Tuesday, October 2, 2018

Results-Driven Federalism Part 2


            Consider the following assertion:

            “Our Constitution establishes a system of dual sovereignty between the States and the federal government, such that sovereignty rests concurrently with both the federal government and the States. Specifically, the Tenth Amendment reserves all powers not specifically delegated to the federal government by the Constitution to the States or to the people.  Thus, States are not creations of the central government. They are separate sovereigns. This distribution of sovereignty, otherwise known as federalism, is the defining feature of the relationship between the federal and state governments.

            In taking this step [preempting states from limiting the geographical reach of municipal broadband networks] the FCC usurps fundamental aspects of state sovereignty. And it disrupts the balance of power between the federal government and state governments that lies at the core of our constitutional system of government.”

            Now, compare it with the following:

“The broader problem is that California’s micromanagement poses a risk to the rest of the country.  After all, broadband is an interstate service; Internet traffic doesn’t recognize state lines.  It follows that only the federal government can set regulatory policy in this area.  For if individual states like California regulate the Internet, this will directly impact citizens in other states.
            Among other reasons, this is why efforts like California’s are illegal.” 

            Would you be surprised if I reported that the same person wrote both declarations?  Any dismay at the apparent inconsistency if I reported that the author is FCC Chairman Ajit Pai?  Compare file:///C:/Users/rmf5/Downloads/FCC-15-25A5.pdf with https://www.fcc.gov/document/chairman-pai-remarks-maine-policy-heritage-center.

            Chairman Pai is a quite knowledgeable and talented guy.  However, I believe his partisanship creates inconsistency on a fundamental principal—what he terms  “Constitutional Law 101.”

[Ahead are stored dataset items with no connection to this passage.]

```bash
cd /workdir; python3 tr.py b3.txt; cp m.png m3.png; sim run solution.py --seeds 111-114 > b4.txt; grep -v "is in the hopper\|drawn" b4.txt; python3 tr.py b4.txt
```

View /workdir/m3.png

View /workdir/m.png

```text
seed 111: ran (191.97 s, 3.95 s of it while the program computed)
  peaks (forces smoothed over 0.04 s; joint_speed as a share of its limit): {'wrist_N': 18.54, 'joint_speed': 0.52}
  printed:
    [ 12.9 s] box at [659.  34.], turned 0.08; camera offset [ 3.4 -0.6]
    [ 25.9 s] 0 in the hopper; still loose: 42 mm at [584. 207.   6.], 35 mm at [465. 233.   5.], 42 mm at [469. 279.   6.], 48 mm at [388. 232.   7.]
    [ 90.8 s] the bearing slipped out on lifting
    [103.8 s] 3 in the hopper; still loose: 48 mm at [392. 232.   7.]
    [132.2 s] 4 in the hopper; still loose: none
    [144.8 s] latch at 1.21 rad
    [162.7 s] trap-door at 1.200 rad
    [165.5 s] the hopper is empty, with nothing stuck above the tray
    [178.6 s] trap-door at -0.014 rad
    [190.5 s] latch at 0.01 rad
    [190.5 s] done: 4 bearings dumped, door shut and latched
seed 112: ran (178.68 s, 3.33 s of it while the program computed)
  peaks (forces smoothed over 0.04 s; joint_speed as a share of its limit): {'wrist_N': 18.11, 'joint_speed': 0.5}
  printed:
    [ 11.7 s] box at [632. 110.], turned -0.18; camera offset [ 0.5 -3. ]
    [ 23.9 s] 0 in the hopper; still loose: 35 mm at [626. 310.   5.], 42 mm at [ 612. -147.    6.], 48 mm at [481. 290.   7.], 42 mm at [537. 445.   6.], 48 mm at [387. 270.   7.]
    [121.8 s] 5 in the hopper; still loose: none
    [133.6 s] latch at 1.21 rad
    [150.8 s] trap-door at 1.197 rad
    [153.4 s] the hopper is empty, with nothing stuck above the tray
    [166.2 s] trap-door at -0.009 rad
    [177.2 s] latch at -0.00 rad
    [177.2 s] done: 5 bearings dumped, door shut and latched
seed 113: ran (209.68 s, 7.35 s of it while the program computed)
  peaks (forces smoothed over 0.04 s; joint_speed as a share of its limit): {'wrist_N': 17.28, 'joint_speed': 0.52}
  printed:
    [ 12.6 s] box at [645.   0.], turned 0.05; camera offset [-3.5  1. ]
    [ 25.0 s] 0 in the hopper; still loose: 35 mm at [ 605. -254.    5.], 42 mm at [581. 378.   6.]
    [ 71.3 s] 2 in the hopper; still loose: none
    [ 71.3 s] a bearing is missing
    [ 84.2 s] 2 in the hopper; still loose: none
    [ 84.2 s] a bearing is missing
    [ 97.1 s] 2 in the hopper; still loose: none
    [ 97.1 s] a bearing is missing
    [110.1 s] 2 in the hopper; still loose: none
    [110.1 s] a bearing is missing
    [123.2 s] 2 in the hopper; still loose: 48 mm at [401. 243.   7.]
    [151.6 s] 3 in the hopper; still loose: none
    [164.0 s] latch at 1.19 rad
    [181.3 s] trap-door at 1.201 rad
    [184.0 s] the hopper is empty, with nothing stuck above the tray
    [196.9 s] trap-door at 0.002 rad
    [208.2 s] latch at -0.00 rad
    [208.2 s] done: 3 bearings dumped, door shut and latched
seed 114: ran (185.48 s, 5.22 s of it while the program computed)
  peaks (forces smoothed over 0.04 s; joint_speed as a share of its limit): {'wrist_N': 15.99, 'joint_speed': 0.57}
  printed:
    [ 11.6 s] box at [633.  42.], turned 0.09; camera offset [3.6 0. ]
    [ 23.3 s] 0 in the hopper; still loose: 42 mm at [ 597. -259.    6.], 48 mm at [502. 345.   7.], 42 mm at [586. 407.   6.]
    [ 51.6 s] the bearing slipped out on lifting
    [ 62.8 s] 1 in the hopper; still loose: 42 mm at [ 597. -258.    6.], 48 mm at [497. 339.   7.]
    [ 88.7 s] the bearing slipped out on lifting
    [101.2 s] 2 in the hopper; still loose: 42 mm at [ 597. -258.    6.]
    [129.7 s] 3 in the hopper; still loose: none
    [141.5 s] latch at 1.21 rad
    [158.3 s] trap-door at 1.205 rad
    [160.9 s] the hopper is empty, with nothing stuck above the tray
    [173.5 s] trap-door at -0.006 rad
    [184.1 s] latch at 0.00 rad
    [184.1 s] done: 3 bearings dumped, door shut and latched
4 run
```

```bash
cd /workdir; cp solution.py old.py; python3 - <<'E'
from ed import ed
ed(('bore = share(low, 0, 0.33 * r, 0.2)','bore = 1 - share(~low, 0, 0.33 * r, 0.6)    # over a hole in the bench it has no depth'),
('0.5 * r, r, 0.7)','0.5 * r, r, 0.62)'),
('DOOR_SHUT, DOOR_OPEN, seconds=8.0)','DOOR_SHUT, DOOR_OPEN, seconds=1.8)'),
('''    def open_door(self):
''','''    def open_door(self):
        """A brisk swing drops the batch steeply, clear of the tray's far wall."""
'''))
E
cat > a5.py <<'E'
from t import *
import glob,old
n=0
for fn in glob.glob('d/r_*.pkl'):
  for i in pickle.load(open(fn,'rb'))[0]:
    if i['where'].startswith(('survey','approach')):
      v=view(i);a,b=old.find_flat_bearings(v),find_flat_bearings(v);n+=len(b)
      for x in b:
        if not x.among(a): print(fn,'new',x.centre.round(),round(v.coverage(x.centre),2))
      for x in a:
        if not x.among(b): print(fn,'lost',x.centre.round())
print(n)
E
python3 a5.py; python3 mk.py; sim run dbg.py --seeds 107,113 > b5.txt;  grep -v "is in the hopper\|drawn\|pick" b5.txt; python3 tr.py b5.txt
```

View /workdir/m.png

            Chairman Pai railed against the Democratic majority at the FCC which sought to preempt state governments from imposing geographical restrictions on municipal government broadband networks.  For this matter, the Chairman invoked federalism as sacrosanct: states are sovereign entities free to determine whether and how subordinate governmental units can pursue broadband service initiatives. 

            Chairman Pai had supporting case precedent including a Supreme Court case validating the right of states to prohibit any municipal telecommunications service.  See Nixon v. Missouri Mun. League, 541 U.S. 125 (2004).  The Sixth Circuit Court of Appeals validated his legal interpretation ruling that the Telecommunications Act of 1996 did not explicitly authorize the FCC to elevate the goal of ubiquitous and affordable broadband over state sovereignty, even the sovereign election to foreclose municipal efforts to rollout broadband where commercial ventures had refused to serve. See Tennessee v. FCC, 832 F.3d 597 (6th Cir. 2016)available at: http://www.opn.ca6.uscourts.gov/opinions.pdf/16a0189p-06.pdf.
            With all this support for state’s rights, how does Chairman Pai reverse course and invoke much maligned federal preemption to thwart states like California from enacting network neutrality laws? 

            Results-driven rationales now support the view that anything and everything about broadband is interstate in nature, and fair game for FCC preemption, except of course legislated service limitations.  I cannot square this view with what Chairman Pai has previously stated. 

            California enacts a law, which I consider quite flawed, but clearly representative of a sovereign state keen on imposing consumer safeguards for the origination and termination of Internet traffic within the state.  Internet Service Providers may import content from other states, but the delivery medium surely lies within a single state.

            Note that in the case of California network neutrality legislation, a sovereign state has opted to impose safeguards that the FCC considers unnecessary and potentially harmful.  Can the FCC preempt states on grounds that they cannot lawfully act when the Commission determines that regulatory oversight is not needed?

            How did humility and respect for states’ rights evaporate?

Wednesday, September 26, 2018

Result-Driven Federalism: How the FCC Rationalizes the Lawfulness of Preemption

          
            The current FCC pushes the federal preemption envelope, currently with an initiative to further constrain states and municipalities from regulating and requiring payment for wireless antenna installations on public property.  See https://docs.fcc.gov/public/attachments/DOC-353962A1.pdf.  Once upon a time, Republicans deeply respected the concept of federalism: deference to state rights and reticence to extend the wingspan of federal oversight and interference.  Such regulatory humility evaporates when preemption achieves countervailing goals.  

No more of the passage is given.